AMR is of particular interest to USDA, as it can affect livestock, animal-derived food products, crops and consumers on a health and economic level. USDA developed its Antimicrobial Resistance Action Plan in 2012, following feedback from a stakeholder workshop. The plan outlined a comprehensive, integrated approach for future surveillance; research and development; and education, extension and outreach activities. Though progress has been made in the last 10 years, there is more work to be done.
"A comprehensive approach to AMR must go beyond any single sector, and unite public, private, industry and international stakeholders," said Steven Kappes, Ph.D., Associate Administrator for the Office of National Programs at USDA’s Agricultural Research Service. Prior to the creation of the action plan, decisions were driven largely in the absence of data, he elaborated. The 2012 workshop helped identify areas where more data were needed, and USDA and other federal agencies have since implemented multiple national monitoring programs. Over the last decade, USDA’s National Animal Health Monitoring System has led 9 voluntary studies in collaboration with industry to test for AMR in healthy populations of equines, swine and poultry on a national level. The National Animal Health Laboratory Network, working in partnership with veterinary organizations, conducts similar surveillance in sick animals, which informs mitigation and antibiotic stewardship best practices.
Data collection helps inform activities at the Agricultural Research Service, a non-regulatory arm of USDA that is working to develop alternatives to antibiotics, novel approaches to AMR pathogens, risk tools and detection strategies. Their most recent successes include discovering a bacterial gene in meat (mcr-1) that increases resistance to colistin and describing the role of DNA megaplasmids in antimicrobial and metal resistance in Salmonella infantis, one of the most prevalent foodborne pathogens causing human illness.
USDA's Goals for Improvement
Still, the agency hopes to expand its efforts to combat AMR, and identified several areas of potential growth:
Data Visualization and Interpretation: The complex nature of AMR surveillance makes it challenging to deliver real-time results to the public in an accessible way. USDA also shares data with federal agencies focused heavily on AMR issues related to human health, but it can be difficult to marry animal data with these findings. For example, human breakpoints don’t extrapolate to animal breakpoints.

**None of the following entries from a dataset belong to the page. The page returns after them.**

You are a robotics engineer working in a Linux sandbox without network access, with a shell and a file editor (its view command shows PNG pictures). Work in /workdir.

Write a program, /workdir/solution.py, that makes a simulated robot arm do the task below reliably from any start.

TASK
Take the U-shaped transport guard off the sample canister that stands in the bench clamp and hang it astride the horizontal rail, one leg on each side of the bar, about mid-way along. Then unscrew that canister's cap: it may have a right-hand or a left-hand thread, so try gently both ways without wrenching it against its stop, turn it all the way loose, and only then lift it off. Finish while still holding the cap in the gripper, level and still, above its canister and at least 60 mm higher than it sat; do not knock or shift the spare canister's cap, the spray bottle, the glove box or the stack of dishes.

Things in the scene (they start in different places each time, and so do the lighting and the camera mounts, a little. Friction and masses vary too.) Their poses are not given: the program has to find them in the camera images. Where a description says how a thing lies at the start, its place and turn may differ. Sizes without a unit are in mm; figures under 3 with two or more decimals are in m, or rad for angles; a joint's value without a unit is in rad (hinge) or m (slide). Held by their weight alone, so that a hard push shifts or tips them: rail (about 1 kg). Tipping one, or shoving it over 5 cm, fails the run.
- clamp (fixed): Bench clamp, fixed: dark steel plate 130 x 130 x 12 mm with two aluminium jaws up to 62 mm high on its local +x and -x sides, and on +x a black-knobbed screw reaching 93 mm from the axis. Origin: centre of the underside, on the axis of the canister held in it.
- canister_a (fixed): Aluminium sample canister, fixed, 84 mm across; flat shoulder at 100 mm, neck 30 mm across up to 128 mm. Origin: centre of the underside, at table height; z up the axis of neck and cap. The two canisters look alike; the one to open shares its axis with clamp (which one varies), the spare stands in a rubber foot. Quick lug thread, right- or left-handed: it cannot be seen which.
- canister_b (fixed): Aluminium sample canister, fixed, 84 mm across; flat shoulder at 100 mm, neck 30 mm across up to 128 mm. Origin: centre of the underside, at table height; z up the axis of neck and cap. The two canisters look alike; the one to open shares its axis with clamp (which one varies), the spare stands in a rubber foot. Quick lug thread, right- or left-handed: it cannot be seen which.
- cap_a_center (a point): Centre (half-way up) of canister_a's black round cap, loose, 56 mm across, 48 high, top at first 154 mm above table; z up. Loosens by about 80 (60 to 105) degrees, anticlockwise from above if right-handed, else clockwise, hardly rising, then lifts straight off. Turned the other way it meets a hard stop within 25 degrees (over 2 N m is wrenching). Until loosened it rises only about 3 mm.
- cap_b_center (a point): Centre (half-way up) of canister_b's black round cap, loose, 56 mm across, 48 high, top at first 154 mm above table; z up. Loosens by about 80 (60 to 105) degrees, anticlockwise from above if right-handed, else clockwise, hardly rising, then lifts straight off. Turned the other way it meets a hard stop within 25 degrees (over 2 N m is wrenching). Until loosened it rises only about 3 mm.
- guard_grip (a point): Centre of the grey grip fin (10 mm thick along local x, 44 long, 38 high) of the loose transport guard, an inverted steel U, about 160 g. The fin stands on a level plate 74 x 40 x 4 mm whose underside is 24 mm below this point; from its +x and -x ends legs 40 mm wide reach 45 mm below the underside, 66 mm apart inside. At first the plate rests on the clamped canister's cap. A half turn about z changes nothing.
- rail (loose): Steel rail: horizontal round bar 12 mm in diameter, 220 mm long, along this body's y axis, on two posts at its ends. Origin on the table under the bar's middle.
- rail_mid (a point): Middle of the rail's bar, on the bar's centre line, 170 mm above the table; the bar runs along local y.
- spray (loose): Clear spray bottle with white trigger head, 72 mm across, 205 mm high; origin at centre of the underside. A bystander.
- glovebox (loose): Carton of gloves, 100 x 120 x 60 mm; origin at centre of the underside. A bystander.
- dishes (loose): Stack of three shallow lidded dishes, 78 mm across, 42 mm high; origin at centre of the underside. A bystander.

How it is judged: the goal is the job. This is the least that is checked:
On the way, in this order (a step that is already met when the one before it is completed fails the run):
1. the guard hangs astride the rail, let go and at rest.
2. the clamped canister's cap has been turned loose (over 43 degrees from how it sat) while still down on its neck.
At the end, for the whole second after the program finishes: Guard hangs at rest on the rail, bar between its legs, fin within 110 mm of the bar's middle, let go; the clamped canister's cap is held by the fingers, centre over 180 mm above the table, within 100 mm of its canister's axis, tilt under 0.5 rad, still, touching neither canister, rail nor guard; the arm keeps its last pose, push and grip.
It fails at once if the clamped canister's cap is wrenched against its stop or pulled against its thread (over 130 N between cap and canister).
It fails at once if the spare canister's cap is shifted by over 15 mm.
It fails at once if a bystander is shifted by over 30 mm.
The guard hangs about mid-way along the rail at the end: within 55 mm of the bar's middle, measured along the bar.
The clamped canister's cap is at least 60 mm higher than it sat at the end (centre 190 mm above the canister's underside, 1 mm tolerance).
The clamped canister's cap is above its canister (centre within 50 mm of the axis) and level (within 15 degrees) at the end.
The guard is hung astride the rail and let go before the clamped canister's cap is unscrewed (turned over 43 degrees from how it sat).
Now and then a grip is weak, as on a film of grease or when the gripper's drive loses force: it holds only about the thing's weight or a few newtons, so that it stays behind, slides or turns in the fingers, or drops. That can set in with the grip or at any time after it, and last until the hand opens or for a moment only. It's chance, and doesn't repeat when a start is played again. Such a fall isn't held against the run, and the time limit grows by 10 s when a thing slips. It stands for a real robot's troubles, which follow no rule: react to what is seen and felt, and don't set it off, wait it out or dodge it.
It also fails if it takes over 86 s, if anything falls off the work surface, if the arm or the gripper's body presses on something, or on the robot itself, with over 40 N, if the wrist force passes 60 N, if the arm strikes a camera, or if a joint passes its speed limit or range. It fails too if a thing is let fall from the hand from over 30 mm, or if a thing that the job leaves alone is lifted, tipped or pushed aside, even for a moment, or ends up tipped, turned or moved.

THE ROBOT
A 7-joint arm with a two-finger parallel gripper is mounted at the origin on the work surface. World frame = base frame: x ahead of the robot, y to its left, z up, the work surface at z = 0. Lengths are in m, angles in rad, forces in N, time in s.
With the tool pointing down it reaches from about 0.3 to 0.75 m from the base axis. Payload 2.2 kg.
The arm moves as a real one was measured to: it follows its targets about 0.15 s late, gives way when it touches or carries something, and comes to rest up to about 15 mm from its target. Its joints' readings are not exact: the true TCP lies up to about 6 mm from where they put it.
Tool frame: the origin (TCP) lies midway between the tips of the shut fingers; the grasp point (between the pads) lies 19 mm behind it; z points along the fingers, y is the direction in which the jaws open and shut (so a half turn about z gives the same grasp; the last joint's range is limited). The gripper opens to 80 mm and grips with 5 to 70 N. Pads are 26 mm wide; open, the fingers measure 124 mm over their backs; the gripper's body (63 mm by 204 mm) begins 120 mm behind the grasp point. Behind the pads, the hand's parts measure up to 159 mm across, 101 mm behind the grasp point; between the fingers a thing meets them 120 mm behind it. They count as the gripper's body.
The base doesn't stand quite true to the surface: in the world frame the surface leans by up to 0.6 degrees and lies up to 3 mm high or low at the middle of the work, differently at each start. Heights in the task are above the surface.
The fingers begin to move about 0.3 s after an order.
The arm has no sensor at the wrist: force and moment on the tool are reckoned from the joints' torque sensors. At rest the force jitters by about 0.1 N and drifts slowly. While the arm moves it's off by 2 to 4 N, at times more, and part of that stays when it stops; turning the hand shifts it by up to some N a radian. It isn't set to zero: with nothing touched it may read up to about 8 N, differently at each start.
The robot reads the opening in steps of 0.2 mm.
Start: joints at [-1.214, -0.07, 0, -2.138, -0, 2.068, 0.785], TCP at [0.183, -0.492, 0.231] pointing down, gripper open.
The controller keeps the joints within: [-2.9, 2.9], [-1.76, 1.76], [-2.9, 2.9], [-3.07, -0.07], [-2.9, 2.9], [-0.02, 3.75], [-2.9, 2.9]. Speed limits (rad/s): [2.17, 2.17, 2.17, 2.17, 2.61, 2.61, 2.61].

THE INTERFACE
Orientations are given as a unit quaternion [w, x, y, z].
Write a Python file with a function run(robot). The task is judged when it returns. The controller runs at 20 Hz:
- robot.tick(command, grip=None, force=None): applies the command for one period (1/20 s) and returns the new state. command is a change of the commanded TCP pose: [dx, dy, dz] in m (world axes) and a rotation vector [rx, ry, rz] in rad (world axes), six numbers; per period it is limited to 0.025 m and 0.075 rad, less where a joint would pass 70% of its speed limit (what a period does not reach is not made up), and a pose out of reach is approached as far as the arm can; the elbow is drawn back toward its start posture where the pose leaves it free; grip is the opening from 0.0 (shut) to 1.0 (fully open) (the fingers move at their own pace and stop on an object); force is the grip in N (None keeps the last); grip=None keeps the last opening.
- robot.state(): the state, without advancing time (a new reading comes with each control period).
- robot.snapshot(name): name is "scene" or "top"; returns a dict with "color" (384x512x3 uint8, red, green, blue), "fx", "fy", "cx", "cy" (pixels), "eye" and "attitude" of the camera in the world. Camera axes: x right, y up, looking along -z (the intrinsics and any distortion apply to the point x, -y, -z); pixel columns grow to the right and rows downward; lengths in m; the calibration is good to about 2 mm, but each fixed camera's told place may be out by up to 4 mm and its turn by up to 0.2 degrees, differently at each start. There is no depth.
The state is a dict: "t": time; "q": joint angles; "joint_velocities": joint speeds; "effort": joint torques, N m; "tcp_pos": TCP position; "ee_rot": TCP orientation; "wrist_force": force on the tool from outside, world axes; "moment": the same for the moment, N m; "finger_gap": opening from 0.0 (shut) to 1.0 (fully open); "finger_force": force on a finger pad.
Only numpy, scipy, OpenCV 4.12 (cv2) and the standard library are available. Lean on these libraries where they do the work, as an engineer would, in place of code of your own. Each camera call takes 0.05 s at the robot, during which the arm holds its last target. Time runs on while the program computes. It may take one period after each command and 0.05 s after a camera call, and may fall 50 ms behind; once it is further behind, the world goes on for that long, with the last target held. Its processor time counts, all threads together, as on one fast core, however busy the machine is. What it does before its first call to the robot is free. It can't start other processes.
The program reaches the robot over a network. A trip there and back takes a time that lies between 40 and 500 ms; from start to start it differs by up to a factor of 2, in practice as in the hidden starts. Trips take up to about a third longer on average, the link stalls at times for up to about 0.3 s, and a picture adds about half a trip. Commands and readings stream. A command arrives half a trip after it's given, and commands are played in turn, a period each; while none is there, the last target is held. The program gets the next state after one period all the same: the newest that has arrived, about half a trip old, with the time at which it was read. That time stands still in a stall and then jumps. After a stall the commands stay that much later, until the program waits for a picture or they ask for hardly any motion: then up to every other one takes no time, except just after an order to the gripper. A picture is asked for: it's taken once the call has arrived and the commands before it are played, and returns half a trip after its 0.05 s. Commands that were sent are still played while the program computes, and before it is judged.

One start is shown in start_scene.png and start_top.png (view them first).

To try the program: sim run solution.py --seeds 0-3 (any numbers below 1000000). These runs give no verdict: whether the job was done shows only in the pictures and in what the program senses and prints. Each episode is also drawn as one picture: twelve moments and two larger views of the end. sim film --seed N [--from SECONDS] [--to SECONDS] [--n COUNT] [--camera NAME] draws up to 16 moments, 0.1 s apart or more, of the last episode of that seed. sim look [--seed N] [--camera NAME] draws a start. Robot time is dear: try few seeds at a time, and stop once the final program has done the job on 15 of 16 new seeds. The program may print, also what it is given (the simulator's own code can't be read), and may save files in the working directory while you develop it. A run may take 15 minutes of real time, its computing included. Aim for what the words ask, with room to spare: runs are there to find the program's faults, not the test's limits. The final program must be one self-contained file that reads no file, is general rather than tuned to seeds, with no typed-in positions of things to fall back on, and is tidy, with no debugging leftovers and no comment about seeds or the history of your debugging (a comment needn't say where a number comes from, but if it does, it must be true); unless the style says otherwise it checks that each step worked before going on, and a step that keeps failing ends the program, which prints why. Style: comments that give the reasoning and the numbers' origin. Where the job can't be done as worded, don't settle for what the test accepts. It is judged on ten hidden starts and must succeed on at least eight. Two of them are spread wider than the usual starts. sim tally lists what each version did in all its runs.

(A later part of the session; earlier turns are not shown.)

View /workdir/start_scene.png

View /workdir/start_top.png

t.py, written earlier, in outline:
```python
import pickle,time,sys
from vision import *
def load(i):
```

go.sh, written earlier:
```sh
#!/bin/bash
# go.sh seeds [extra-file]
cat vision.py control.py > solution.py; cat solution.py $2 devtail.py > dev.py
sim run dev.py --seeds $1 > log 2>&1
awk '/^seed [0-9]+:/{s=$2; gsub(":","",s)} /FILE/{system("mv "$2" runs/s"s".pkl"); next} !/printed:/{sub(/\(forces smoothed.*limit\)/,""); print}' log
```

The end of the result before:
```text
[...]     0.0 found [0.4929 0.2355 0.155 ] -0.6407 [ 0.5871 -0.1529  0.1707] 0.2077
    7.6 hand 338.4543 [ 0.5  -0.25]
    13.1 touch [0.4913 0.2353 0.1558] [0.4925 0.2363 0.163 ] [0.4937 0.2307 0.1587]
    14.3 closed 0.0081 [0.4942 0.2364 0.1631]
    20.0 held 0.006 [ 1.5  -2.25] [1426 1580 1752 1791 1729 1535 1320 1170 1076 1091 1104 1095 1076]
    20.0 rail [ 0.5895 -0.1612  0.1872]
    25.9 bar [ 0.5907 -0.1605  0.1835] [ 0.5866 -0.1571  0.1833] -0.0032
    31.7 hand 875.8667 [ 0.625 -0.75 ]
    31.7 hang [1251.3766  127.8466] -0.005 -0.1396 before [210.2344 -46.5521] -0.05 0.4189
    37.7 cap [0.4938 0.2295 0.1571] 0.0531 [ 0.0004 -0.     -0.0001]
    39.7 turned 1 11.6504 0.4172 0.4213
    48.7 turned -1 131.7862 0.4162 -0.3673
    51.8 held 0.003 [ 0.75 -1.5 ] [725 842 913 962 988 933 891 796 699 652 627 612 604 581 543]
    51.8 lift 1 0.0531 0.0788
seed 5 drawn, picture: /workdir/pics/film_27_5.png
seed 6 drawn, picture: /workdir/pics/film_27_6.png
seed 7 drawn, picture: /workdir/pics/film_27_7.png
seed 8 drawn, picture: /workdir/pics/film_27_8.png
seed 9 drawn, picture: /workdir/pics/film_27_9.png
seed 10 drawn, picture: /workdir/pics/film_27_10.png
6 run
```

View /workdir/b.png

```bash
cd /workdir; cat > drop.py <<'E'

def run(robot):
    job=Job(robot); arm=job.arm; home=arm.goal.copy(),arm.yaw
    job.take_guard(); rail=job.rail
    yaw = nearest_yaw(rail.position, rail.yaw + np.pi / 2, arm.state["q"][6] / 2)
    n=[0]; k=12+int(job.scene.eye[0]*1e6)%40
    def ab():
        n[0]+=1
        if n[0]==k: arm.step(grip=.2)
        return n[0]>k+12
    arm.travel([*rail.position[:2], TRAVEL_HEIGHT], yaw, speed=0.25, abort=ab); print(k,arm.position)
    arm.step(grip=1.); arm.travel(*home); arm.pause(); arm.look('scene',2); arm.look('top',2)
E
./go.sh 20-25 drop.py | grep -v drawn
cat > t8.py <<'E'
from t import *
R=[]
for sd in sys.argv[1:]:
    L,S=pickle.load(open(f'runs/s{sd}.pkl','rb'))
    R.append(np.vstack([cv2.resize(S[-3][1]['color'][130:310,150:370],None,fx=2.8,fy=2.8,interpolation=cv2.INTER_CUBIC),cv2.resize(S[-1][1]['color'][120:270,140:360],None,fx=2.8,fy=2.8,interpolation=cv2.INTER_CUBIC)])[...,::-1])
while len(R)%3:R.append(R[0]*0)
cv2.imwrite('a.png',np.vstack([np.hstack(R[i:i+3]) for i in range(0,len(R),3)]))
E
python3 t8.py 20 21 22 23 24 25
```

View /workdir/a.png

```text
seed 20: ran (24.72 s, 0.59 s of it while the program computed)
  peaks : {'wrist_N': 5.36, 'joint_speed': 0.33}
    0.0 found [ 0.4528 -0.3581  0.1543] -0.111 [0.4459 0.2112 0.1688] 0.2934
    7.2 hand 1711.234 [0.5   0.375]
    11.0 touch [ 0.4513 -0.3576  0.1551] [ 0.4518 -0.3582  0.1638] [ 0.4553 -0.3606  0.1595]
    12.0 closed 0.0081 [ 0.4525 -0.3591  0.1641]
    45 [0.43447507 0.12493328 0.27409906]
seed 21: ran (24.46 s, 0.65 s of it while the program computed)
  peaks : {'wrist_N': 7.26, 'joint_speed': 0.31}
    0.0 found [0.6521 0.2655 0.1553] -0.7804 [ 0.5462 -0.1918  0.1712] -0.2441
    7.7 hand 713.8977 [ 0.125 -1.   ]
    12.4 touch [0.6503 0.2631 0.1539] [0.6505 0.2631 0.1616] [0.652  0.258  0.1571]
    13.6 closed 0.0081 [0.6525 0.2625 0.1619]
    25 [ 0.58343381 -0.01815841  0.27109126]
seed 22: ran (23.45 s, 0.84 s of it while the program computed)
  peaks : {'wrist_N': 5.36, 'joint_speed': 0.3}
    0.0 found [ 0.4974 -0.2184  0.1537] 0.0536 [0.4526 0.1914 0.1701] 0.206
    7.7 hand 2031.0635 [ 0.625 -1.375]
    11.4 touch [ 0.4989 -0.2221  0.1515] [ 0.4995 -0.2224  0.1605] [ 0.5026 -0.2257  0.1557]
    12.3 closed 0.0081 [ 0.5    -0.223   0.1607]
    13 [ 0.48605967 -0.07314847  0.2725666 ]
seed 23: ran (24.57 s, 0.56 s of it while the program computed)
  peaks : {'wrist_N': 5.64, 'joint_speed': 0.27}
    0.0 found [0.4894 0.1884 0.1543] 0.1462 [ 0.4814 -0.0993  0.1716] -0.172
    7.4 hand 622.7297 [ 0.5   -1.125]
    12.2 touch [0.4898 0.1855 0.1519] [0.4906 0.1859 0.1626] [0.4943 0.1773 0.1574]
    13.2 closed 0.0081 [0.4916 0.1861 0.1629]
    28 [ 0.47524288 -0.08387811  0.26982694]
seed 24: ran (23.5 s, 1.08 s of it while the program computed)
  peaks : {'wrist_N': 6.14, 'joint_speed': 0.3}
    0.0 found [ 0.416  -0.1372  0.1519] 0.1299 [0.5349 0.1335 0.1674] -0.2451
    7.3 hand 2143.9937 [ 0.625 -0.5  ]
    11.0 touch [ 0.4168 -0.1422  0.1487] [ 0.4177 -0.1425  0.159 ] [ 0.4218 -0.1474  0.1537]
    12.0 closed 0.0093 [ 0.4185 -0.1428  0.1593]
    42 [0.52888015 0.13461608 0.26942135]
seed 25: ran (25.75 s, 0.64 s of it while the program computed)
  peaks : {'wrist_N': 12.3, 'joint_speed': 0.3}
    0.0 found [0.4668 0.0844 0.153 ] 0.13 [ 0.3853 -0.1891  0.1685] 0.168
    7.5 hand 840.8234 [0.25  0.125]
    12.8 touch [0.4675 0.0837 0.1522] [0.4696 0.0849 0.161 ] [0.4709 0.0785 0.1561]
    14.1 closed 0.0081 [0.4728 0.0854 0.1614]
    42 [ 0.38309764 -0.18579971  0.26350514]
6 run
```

Partner and Stakeholder Collaborations: USDA works with a wide range of industry, agricultural and veterinary groups, many of whom participate on a voluntary basis. Because of this, data collection is based heavily on response rates. USDA is examining ways to reduce the burden of self-reporting as well as ensure stakeholders with various needs can receive valuable information from their participation.
Expanding Monitoring to New Areas: Although USDA has gathered large datasets from certain industries, it lacks data for other smaller segments, as well as robust, centralized data for companion animals. Though the National Wildlife Research Center has conducted monitoring on AMR at the wildlife-agriculture interface, more research is needed to understand how these interactions take place and what magnitude they play in AMR transmission between species.